Our top 10 favorite books of 2017

     

    We live in exhausting times—why not escape for a bit with a book? Here are our top 10 staff picks, guaranteed to hit the spot by providing some much-needed escapism.

    Lincoln in the Bardo by George Saunders

    The long-awaited first novel from the author of Tenth of December: a moving and original father-son story featuring none other than Abraham Lincoln, as well as an unforgettable cast of supporting characters, living and dead, historical and invented. Nick Offerman says this book will “Explode the Planet.”

    We Were Eight Years in Power by Ta-Nehisi Coates

    “We were eight years in power” was the lament of Reconstruction-era black politicians as the American experiment in multiracial democracy ended with the return of white supremacist rule in the South. Now Ta-Nehisi Coates explores the tragic echoes of that history in our own time: the unprecedented election of a black president followed by a vicious backlash that fueled the election of the man Coates argues is America’s “first white president”.

    Little Fires Everywhere by Celeste Ng

    From the best-selling author of Everything I Never Told You, a riveting novel that traces the intertwined fates of the picture-perfect Richardson family and the enigmatic mother and daughter who upend their lives. Little Fires Everywhere explores the weight of secrets, the nature of art and identity, and the ferocious pull of motherhood – and the danger of believing that following the rules can avert disaster.

    Sing, Unburied, Sing by Jesmyn Ward

    “The heart of Jesmyn Ward’s Sing, Unburied, Sing is story – the yearning for a narrative to help us understand ourselves, the pain of the gaps we’ll never fill, the truths that are failed by words and must be translated through ritual and song…Ward’s writing throbs with life, grief, and love, and this book is the kind that makes you ache to return to it.” (Buzzfeed)

    Exit West by Mohsin Hamid

    Exit West follows remarkable characters as they emerge into an alien and uncertain future, struggling to hold on to each other, to their past, to the very sense of who they are. Profoundly intimate and powerfully inventive, it tells an unforgettable story of love, loyalty, and courage that is both completely of our time and for all time.

    The Rules Do Not Apply: A Memoir by Ariel Levy

     

    A gorgeous, darkly humorous memoir for listeners of Cheryl Strayed about a woman overcoming dramatic loss and finding reinvention, based on this award-winning writer’s New Yorker article “Thanksgiving in Mongolia”. Rules Do Not Apply reveals what happens when nature decides to smash the plans you’ve made, and derail what you thought was your life.

    American War by Omar El Akkad

    An audacious and powerful debut novel: a second American Civil War, a devastating plague, and one family caught deep in the middle – American War is a story that asks what might happen if America were to turn its most devastating policies and deadly weapons upon itself.

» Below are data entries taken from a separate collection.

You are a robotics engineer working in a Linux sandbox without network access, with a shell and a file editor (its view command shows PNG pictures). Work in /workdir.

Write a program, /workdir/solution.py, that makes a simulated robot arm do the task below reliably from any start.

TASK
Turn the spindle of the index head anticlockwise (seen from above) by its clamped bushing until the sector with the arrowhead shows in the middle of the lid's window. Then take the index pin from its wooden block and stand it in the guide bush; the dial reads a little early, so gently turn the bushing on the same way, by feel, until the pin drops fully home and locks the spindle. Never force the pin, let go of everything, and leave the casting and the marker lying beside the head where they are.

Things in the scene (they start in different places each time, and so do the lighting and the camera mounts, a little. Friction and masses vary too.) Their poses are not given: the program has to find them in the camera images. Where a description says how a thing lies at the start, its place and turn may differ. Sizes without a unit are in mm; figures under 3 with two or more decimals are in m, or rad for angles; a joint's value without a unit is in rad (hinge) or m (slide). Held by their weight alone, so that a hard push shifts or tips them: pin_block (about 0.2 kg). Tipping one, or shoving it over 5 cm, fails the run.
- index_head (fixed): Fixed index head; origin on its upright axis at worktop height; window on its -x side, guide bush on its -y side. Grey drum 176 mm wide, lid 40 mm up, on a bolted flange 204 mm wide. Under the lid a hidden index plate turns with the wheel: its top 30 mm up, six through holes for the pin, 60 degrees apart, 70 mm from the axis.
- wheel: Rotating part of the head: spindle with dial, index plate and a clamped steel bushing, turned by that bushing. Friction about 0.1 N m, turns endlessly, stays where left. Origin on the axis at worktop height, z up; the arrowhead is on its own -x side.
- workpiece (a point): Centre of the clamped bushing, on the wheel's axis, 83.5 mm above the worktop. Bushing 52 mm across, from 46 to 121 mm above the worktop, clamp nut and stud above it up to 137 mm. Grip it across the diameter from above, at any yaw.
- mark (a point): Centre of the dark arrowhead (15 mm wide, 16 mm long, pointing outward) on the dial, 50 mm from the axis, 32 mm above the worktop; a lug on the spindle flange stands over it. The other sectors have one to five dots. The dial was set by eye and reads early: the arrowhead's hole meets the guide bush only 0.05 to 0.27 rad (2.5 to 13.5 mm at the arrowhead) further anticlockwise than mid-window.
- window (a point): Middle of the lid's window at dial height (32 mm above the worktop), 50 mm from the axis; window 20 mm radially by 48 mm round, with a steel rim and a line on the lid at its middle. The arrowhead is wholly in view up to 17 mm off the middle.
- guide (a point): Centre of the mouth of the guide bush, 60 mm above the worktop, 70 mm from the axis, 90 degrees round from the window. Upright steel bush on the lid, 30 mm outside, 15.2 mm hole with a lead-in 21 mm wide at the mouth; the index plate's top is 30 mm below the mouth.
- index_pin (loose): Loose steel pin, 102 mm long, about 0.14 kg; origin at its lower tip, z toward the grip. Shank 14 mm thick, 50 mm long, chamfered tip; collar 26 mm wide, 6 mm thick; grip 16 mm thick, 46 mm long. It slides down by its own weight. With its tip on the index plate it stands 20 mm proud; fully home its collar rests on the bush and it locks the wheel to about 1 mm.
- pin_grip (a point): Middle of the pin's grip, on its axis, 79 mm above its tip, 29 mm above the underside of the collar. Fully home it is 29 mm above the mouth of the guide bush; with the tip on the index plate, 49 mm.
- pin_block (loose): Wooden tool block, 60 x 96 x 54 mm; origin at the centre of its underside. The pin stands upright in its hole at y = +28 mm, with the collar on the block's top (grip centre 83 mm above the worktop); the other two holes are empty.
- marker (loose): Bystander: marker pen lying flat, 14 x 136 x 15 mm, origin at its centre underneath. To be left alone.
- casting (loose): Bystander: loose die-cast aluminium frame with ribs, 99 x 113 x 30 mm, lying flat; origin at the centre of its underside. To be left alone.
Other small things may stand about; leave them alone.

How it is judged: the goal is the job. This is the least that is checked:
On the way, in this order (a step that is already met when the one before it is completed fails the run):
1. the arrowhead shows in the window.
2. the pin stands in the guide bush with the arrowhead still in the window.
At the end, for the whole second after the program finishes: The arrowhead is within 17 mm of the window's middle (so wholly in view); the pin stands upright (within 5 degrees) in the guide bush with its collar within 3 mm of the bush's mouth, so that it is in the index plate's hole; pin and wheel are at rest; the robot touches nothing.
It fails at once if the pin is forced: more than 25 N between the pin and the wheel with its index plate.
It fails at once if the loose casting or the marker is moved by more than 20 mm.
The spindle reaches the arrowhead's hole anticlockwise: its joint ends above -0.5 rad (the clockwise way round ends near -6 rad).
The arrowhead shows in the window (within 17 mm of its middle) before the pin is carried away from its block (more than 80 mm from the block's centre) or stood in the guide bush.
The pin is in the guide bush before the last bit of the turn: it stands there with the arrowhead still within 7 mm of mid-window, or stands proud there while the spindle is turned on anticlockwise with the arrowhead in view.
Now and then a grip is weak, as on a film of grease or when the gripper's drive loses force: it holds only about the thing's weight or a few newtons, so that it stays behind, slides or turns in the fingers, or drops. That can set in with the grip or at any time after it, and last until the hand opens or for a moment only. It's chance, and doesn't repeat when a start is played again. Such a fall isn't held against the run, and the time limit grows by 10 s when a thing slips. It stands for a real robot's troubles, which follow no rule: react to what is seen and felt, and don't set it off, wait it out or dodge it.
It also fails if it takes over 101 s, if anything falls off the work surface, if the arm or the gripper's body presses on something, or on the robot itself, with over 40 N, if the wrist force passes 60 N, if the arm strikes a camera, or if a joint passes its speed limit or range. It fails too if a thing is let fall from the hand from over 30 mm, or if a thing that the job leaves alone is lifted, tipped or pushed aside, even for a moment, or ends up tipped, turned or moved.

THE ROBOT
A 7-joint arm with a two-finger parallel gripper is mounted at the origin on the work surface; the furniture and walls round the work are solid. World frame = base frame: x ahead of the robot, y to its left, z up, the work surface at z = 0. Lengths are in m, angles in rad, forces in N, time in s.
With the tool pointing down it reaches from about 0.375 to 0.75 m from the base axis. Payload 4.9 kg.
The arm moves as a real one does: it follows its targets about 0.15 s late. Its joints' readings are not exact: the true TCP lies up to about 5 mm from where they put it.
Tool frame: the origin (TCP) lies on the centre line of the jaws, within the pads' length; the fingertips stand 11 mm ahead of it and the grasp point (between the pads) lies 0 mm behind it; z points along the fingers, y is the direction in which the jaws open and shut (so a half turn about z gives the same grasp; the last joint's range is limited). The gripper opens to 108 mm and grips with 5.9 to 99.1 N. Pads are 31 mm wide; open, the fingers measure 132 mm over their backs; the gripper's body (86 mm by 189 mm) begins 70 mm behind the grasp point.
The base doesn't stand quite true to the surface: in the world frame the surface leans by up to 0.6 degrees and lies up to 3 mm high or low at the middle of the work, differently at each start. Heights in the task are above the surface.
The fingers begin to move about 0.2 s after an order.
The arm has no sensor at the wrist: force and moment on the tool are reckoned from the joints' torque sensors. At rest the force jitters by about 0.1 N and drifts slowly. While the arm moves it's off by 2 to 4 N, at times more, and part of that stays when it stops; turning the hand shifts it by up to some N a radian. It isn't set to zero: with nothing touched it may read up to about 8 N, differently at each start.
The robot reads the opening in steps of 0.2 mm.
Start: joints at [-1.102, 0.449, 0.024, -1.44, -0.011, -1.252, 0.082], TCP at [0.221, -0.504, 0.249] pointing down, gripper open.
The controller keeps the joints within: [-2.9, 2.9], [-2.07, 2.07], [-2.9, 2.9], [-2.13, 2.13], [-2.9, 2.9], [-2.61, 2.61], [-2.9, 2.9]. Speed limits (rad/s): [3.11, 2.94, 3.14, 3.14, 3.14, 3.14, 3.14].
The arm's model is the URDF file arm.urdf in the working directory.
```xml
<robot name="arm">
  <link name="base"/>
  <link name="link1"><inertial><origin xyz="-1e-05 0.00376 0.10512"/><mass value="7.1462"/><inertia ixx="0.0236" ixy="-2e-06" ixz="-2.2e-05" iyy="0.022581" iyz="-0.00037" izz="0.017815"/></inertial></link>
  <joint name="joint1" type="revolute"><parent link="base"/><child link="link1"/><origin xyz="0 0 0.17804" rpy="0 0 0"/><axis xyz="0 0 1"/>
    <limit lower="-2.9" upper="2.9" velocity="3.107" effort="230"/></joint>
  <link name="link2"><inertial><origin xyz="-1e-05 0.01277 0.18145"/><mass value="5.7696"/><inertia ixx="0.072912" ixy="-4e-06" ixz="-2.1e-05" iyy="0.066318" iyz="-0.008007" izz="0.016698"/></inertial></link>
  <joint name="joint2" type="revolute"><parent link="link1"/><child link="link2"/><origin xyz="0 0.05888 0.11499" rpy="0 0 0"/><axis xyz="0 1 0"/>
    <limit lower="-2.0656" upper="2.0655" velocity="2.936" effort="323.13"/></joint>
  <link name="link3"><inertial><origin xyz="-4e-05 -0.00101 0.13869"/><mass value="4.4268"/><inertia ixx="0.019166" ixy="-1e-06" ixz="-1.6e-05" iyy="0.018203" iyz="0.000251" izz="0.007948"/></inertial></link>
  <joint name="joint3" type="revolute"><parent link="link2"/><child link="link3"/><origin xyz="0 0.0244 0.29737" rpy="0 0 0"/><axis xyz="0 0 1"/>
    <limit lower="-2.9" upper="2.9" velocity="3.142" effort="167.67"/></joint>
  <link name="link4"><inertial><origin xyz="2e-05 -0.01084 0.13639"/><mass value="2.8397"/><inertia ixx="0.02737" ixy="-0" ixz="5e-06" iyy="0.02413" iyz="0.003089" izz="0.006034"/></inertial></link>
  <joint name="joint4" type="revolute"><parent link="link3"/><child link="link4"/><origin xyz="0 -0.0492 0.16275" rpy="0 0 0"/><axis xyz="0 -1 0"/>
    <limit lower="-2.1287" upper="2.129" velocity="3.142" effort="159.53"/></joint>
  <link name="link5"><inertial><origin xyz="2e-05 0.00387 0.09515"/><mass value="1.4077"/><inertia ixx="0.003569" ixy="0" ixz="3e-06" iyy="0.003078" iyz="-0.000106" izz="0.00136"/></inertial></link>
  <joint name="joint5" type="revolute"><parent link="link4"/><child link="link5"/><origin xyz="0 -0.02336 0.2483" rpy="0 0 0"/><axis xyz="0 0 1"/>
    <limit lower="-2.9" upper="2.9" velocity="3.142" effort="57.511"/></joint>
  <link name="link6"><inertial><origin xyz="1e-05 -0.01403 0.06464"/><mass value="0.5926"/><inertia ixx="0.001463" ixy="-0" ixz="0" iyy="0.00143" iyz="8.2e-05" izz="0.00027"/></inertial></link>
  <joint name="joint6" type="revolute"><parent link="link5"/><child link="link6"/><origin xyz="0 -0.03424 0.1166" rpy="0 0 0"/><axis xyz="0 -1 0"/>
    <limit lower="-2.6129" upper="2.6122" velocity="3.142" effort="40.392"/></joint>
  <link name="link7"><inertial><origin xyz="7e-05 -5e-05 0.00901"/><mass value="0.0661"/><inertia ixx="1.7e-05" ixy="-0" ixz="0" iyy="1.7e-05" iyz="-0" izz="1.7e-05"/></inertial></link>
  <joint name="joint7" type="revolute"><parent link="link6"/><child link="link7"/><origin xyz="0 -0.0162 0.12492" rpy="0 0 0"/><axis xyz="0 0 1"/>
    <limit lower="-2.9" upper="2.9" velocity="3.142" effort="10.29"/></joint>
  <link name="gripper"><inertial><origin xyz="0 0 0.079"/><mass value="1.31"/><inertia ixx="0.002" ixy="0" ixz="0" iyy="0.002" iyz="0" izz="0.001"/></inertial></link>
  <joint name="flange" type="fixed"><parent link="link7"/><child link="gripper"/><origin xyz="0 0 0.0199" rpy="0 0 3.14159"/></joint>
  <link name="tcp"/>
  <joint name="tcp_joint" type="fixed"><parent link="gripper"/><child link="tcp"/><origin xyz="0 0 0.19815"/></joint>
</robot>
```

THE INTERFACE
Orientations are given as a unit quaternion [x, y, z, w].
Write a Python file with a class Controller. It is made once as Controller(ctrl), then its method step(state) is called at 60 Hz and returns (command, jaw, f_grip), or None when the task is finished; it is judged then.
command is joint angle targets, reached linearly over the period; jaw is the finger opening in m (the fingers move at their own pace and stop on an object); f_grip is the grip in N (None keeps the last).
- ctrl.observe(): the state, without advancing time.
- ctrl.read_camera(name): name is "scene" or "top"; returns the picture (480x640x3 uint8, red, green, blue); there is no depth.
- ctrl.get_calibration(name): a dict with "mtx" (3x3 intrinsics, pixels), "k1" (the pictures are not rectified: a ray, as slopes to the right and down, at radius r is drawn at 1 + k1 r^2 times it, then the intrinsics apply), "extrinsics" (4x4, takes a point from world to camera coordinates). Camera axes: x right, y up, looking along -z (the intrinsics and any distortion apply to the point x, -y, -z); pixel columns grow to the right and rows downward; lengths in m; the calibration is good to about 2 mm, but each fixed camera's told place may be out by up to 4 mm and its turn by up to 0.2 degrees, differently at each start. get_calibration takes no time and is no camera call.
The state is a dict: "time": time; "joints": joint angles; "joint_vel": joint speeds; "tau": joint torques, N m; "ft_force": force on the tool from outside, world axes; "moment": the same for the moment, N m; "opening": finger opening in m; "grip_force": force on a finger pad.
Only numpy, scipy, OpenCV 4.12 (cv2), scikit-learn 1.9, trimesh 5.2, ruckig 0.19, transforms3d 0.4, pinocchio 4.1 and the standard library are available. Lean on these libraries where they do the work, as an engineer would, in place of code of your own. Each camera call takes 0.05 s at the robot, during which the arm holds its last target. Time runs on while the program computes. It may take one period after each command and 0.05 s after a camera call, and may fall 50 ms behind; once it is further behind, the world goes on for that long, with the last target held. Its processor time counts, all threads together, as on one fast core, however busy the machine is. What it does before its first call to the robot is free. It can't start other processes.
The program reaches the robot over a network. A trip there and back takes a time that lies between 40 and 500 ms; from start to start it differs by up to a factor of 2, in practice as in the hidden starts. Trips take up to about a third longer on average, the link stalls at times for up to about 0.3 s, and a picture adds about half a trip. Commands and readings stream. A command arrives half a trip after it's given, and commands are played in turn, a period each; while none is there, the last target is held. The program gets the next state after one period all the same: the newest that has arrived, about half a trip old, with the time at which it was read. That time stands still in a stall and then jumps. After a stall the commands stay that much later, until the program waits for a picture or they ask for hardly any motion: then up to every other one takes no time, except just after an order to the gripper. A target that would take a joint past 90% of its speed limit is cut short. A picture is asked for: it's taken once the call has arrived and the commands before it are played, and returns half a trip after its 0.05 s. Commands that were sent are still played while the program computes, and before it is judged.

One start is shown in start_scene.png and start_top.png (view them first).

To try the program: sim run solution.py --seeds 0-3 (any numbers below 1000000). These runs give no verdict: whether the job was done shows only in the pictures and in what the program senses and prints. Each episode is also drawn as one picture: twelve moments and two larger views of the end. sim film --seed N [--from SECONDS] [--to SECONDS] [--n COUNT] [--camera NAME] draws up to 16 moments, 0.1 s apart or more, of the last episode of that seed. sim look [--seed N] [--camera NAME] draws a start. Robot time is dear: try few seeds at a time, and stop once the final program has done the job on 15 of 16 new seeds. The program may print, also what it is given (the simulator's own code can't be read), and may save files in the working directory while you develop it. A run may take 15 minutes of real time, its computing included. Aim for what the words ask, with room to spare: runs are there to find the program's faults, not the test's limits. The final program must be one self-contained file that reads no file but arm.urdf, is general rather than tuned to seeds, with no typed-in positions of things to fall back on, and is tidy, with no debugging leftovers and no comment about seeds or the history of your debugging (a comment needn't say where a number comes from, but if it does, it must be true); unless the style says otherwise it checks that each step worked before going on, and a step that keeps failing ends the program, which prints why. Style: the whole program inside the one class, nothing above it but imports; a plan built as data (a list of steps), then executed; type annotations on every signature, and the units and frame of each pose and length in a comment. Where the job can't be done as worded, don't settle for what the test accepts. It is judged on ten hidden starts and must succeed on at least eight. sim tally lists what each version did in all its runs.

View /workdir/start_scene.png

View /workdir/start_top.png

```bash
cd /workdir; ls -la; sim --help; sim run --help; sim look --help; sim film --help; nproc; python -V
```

    Startup by Doree Shafrir

    An assured, observant debut from veteran online journalist Doree Shafrir, Startup is a sharp, hugely entertaining story of youth, ambition, love, money, and technology’s inability to hack human nature.

    Men Without Women Haruki Murakami

    Haruki Murakami can do no wrong in my book (pun intended). Across seven tales, Men Without Women brings Haruki Murakami’s powers of observation to bear on the lives of men who, in their own ways, find themselves alone. Here are vanishing cats and smoky bars, lonely hearts and mysterious women, baseball and the Beatles, woven together to tell stories that speak to us all. Marked by the same wry humor that has defined his entire body of work, in this collection Murakami has crafted another contemporary classic.

    Goodbye, Vitamin by Rachel Khong 

    Told in captivating glimpses and drawn from a deep well of insight, humor, and unexpected tenderness, Goodbye, Vitamin pilots through the loss, love, and absurdity of finding one’s footing in this life.